The New York Times at its Worst
Even in Capitalists’ Bad Times, Europe’s Socialists Suffer
A specter is haunting Europe — the specter of Socialism’s slow collapse.
Even in the midst of one of the greatest challenges to capitalism in 75 years, involving a breakdown of the financial system due to “irrational exuberance,” greed and the weakness of regulatory systems, European Socialist parties and their left-wing cousins have not found a compelling response, let alone taken advantage of the right’s failures.
This is just patently ridiculous. It wholly ignores the fact that socialist parties still dominate in Spain, Portugal, Sweden, and Norway, and the German Left Party had its best year in ages. The reason why the center-right parties have made modest gains recently is because the policies of previously-in-power socialist parties have greatly lessened the effects of the financial crisis on Europe as a whole. Without those safety nets, the right would be rightly blamed. The article seems to even contradict itself later on:
Europe’s center-right parties have embraced many ideas of the left: generous welfare benefits, nationalized health care, sharp restrictions on carbon emissions, the ceding of some sovereignty to the European Union. But they have won votes by promising to deliver more efficiently than the left, while working to lower taxes, improve financial regulation, and grapple with aging populations.

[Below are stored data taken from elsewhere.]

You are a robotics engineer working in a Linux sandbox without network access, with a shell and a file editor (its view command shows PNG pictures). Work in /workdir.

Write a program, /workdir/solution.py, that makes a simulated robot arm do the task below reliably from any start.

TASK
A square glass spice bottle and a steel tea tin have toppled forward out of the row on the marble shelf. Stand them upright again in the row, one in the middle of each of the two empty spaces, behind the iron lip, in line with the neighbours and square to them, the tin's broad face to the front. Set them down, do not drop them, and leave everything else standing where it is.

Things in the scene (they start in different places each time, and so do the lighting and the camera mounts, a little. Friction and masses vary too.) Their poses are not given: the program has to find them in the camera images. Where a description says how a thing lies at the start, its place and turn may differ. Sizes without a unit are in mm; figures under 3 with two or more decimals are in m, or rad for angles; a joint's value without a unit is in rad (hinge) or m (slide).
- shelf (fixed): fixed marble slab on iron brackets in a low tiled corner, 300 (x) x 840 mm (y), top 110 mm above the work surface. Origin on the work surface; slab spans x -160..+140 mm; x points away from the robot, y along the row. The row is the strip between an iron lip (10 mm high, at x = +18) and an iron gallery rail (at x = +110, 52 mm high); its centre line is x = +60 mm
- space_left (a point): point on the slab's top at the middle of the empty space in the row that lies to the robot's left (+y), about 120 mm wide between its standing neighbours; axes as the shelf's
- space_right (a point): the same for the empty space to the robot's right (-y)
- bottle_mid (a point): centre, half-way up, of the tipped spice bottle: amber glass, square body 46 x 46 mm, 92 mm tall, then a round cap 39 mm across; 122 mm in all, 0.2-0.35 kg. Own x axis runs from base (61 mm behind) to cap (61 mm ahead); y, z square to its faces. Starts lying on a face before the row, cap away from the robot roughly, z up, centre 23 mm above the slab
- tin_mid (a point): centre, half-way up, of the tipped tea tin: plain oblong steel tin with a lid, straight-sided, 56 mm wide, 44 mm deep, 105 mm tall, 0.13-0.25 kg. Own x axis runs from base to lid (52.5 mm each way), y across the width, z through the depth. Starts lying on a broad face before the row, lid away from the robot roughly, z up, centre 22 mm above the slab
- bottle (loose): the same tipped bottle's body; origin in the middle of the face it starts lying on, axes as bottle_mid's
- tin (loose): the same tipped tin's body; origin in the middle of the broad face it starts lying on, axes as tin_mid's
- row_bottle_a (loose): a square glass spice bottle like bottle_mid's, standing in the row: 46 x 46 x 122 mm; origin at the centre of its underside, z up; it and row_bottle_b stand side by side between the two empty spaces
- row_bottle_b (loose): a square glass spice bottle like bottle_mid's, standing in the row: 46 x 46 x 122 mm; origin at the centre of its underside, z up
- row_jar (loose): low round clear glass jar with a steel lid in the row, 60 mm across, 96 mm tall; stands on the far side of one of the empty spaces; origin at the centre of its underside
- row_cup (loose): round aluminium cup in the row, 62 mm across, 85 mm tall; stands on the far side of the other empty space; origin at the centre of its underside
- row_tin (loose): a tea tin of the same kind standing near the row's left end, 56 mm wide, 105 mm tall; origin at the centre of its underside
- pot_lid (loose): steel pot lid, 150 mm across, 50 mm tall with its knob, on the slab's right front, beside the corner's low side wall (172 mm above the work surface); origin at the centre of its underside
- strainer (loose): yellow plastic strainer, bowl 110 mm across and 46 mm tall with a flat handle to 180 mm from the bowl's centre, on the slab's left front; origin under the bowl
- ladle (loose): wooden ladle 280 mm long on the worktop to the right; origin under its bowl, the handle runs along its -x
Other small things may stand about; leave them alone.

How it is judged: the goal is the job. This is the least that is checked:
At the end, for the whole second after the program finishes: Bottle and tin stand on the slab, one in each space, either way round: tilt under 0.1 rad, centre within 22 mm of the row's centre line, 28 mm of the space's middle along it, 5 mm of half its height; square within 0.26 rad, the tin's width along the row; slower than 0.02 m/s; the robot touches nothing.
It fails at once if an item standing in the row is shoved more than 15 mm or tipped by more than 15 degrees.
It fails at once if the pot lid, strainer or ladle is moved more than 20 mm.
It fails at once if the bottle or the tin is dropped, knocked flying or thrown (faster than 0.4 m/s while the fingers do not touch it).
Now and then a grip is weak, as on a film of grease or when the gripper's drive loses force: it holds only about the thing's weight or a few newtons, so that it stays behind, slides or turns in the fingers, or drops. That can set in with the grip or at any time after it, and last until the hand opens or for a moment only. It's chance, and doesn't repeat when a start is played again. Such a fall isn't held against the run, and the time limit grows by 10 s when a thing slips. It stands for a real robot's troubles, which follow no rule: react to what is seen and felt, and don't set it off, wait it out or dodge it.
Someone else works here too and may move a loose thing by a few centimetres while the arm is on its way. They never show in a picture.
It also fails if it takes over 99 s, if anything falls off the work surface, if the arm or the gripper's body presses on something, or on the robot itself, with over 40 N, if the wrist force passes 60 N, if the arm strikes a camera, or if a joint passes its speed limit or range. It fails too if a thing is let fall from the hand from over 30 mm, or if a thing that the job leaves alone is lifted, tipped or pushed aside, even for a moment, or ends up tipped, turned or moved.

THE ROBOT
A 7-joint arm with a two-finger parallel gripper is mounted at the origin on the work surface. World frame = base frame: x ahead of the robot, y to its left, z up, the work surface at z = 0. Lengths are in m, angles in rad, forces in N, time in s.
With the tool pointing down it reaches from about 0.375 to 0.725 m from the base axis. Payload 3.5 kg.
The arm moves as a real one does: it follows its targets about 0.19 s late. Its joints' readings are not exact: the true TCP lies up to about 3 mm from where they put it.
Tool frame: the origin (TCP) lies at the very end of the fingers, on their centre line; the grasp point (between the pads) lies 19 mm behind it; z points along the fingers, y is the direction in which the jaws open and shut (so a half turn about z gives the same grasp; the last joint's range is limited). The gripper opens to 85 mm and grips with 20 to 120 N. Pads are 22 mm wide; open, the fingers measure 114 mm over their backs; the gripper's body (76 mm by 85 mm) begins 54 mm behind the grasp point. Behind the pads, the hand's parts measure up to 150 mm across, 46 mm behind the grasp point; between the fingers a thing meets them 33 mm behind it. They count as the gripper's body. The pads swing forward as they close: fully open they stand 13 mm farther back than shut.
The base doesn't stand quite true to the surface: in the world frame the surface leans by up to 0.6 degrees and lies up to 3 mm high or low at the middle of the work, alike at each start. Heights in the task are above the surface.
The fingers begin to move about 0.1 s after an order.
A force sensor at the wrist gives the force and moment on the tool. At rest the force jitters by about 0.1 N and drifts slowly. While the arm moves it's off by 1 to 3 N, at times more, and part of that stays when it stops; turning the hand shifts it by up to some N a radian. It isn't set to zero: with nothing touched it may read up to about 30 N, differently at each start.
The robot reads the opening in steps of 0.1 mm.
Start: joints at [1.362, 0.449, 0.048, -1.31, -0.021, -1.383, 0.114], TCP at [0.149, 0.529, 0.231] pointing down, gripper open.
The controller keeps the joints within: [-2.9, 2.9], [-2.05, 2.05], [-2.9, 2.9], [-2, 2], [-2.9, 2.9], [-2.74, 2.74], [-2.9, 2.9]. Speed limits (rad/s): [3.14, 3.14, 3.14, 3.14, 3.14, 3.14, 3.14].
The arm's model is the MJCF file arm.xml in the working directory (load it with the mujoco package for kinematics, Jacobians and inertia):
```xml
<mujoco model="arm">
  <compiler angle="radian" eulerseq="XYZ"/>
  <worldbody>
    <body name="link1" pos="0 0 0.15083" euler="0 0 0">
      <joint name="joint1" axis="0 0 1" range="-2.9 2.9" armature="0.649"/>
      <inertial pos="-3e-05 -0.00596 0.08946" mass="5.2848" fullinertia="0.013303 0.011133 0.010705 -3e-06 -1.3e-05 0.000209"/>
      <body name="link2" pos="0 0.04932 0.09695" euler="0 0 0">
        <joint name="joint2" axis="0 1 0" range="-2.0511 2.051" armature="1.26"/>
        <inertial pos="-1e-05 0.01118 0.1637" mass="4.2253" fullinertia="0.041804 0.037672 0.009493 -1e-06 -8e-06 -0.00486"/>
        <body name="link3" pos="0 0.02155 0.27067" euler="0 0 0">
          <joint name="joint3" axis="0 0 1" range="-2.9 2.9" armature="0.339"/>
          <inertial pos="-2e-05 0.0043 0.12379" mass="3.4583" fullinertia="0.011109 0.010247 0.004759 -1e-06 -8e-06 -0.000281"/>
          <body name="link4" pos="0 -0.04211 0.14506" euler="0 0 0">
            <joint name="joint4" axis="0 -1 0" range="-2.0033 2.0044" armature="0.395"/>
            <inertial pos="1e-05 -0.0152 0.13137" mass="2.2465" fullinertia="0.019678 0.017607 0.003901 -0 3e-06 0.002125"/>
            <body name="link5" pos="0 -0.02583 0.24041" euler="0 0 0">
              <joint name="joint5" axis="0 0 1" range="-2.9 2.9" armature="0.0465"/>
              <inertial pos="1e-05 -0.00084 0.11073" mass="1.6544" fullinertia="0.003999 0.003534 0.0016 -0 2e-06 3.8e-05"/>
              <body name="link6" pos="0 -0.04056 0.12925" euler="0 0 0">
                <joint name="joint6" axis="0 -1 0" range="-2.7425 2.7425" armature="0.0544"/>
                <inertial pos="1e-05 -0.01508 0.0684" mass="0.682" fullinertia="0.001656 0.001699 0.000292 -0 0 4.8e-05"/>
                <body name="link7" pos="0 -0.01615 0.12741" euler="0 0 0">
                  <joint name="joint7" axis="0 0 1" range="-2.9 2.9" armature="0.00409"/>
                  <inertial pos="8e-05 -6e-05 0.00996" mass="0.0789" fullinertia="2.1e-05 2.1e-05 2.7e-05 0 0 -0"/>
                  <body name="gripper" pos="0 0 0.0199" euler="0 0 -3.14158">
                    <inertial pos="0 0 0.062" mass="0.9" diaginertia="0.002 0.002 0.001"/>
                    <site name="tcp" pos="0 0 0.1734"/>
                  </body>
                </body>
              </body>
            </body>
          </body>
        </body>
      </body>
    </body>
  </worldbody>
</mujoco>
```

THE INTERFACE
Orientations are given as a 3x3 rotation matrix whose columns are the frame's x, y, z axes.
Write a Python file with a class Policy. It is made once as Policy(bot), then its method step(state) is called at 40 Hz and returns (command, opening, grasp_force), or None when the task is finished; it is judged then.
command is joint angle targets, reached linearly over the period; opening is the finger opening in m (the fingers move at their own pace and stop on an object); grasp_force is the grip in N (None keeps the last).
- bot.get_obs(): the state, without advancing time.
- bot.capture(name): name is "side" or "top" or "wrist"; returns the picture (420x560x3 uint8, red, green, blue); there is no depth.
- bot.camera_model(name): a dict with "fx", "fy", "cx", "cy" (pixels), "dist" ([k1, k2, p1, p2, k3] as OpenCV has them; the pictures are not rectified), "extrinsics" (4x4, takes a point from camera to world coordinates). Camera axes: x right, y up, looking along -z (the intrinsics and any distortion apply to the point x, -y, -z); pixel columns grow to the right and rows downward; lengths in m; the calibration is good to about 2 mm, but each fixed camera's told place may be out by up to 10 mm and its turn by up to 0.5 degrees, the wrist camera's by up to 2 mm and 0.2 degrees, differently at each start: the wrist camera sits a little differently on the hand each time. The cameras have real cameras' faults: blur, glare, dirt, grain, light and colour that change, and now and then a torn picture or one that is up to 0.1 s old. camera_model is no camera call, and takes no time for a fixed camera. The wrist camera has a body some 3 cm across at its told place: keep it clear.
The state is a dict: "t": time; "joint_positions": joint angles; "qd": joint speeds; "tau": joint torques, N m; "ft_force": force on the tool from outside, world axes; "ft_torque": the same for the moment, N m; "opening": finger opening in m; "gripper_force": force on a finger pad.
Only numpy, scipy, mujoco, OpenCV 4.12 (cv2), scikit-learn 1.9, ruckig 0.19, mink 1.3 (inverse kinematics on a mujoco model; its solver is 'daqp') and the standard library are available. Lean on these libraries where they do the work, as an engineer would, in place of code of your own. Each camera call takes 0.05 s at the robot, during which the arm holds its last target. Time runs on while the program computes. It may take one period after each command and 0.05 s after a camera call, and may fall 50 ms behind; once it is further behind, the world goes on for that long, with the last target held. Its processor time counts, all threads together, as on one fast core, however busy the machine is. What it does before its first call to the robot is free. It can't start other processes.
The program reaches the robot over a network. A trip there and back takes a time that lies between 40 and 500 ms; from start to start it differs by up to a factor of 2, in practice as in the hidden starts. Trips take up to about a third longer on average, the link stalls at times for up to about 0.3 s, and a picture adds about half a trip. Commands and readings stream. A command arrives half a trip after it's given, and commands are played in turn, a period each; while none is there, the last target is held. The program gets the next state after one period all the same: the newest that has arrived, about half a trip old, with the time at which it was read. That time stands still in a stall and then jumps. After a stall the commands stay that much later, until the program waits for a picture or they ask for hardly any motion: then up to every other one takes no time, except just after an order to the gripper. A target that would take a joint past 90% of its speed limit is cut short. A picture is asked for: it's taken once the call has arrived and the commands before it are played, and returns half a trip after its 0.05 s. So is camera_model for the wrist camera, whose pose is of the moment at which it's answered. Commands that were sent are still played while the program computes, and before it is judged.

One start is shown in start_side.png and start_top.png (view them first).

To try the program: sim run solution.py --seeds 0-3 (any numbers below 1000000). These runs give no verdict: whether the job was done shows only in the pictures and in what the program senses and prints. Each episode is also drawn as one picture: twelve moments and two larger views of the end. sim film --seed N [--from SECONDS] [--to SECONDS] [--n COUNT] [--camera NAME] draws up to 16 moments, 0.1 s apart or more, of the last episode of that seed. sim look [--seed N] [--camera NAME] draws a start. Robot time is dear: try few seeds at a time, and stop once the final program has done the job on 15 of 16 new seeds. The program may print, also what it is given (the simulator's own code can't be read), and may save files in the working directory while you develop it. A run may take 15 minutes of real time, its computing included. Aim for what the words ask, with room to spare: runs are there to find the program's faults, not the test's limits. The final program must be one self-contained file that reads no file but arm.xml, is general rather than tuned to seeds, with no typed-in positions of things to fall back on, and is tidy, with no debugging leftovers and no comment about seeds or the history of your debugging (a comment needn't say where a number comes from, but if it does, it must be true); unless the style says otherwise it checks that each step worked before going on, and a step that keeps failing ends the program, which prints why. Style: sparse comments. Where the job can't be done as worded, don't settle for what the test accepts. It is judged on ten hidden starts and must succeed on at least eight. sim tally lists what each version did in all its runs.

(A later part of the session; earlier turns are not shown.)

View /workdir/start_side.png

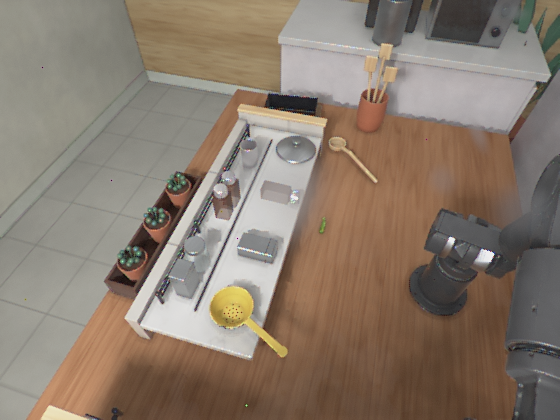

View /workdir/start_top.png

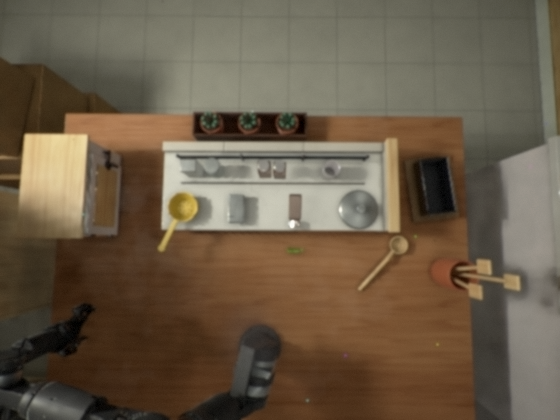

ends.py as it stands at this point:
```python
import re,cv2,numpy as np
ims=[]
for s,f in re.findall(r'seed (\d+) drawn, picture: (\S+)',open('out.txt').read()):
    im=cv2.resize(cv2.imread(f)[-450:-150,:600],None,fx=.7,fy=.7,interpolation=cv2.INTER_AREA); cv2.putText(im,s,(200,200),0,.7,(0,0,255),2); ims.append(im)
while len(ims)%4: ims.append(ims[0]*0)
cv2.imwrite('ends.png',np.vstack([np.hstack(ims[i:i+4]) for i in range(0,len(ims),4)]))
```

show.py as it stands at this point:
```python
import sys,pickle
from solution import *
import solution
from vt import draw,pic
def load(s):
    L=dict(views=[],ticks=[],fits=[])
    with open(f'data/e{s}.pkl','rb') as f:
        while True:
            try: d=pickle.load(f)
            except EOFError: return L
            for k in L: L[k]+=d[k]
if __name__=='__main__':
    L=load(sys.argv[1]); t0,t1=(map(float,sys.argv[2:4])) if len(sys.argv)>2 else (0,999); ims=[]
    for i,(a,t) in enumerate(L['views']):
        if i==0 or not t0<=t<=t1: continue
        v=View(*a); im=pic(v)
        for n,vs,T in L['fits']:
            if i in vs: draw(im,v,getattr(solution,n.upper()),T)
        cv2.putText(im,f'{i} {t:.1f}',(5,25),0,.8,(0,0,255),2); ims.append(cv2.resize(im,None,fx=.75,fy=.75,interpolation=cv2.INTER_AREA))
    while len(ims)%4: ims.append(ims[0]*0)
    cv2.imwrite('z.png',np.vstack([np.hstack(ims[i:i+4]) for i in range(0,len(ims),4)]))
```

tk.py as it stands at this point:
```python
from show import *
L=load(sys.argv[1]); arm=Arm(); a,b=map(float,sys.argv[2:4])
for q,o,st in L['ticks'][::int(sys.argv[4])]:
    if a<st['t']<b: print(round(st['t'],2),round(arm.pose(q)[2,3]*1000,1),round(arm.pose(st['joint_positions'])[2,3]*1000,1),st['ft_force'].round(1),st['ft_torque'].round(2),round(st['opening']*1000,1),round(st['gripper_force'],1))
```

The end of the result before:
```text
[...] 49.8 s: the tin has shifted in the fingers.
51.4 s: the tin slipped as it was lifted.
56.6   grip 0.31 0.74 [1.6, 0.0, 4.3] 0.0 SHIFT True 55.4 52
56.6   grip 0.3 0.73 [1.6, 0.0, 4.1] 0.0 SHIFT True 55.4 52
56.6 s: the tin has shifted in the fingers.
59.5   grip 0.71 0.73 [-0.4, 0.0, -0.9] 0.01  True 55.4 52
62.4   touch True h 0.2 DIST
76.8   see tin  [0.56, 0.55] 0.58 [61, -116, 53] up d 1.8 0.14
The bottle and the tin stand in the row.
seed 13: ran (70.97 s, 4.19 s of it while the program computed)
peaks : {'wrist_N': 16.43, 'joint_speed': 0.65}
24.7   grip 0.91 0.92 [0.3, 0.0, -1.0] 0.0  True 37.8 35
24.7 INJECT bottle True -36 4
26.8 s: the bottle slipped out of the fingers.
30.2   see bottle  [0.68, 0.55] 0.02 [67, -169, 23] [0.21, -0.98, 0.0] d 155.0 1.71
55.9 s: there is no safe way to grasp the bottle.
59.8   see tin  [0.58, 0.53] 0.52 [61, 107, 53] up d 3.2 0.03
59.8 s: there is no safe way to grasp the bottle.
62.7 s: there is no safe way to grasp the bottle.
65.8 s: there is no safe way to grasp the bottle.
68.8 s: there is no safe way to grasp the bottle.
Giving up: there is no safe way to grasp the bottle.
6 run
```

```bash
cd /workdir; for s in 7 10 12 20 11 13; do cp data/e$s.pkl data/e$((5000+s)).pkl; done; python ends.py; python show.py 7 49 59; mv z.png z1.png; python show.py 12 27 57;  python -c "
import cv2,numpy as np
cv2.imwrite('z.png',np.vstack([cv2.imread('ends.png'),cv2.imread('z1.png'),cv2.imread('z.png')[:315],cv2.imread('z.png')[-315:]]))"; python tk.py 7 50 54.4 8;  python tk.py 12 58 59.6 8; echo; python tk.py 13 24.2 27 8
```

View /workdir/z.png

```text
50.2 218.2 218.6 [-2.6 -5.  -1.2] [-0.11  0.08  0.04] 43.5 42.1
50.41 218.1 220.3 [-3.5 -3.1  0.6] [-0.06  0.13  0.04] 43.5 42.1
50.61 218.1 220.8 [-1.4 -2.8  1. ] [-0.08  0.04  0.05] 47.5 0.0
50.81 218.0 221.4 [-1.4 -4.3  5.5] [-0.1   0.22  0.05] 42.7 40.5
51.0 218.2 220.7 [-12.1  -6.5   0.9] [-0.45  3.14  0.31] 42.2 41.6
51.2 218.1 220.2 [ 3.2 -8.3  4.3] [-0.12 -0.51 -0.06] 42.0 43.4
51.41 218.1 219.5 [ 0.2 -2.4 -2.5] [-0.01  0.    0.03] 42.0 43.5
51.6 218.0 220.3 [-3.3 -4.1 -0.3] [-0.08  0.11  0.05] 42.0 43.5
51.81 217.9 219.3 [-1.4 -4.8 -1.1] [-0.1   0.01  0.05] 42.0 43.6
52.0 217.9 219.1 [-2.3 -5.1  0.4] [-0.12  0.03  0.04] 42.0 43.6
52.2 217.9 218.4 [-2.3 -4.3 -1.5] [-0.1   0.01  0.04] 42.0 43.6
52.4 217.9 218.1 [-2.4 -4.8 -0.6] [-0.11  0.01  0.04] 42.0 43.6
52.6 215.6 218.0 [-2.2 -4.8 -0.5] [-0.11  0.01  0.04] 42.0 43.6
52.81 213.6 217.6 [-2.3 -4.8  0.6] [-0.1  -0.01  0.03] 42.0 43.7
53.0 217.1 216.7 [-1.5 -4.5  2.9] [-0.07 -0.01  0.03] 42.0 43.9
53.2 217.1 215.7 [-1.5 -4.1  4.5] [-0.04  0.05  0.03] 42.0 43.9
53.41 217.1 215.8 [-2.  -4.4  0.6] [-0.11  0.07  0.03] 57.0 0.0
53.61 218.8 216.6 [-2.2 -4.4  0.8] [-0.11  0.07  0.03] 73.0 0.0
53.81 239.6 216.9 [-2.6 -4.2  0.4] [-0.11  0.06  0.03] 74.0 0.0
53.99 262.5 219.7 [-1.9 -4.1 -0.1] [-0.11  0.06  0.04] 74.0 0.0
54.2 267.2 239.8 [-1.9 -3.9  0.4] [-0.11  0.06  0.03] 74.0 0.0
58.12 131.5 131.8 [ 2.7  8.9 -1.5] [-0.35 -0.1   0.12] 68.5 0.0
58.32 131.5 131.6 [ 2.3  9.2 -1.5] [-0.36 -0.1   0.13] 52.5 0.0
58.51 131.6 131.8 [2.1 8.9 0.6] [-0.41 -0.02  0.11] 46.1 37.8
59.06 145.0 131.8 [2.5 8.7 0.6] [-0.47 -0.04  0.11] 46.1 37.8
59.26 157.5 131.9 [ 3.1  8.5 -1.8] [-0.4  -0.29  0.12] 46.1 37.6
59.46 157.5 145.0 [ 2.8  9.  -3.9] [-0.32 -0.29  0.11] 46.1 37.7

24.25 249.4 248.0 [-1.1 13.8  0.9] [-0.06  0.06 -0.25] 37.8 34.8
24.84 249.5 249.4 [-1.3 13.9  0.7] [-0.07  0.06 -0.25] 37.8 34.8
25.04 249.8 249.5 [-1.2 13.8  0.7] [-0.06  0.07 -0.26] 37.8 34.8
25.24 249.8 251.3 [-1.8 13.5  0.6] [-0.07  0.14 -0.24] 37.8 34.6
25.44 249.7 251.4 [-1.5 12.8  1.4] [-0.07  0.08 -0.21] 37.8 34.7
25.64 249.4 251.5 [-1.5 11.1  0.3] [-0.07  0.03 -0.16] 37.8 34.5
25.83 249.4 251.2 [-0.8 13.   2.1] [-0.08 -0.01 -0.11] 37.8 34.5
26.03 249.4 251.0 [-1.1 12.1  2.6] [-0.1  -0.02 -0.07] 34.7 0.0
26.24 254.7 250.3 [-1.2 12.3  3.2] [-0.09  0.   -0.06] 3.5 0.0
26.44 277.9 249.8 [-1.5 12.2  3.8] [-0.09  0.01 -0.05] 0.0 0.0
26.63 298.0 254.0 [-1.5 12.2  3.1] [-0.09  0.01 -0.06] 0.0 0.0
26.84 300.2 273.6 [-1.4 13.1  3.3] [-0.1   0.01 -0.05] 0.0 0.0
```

So social-democratic policy is alive and well when taken on by the center-right parties, but socialism itself is slowly collapsing? The article’s bold claims at the beginning remain unsupported by the rest of the article, which is largely a discussion of petty power squabbles within social democratic parties. Even worse, however, are the “editor’s picks” in the comments section, including this little gem:
“people can only have a piece of the pie
if there is a pie
capitalism provides the pie
socialism wants to distribute it
to people who did not help to make it”
The bias against socialism by the Times’ staff is pretty blatant. But I suppose I shouldn’t be expecting any different from the paper that ran an editorial that flat-out called socialism “evil” and ran a feature article about an Objectivist after the financial crisis that was caused by unfettered capitalism.
There is one glimmer of hope, however. The most-voted-for comment in the “recommended by readers” section has this to say:
This is just total nonsense. The reason parties like the SPD suffer is because they aren’t socialist any longer. In those countries where the further left have gotten their act together - Germany, Portugal, France - parties to the left of the old reformist social democratic ones have begun to flourish. It is amazing that Erlanger completely ignores the string of outstanding results for the new Die Linke (The Left) party in Germany (which gained 12 percent of the vote in Sunday’s general elections, and is the second strongest party in a number of states), as well as the very strong results for the Left Bloc in Portugal (they doubled their number of parliamentary seats in Sunday’s elections), the popularity of radical left figures in France, the election of a Trotskyist to the European parliament in Ireland.
All these show that actual socialist politics, if aggressively pursued by a well-organized left willing to overcome its sectarian impulses, is popular and can work.
I know it’s old hat for a socialist like myself to claim the SPD lost because it wasn’t left enough, but in the case of Germany’s most recent election, it’s true.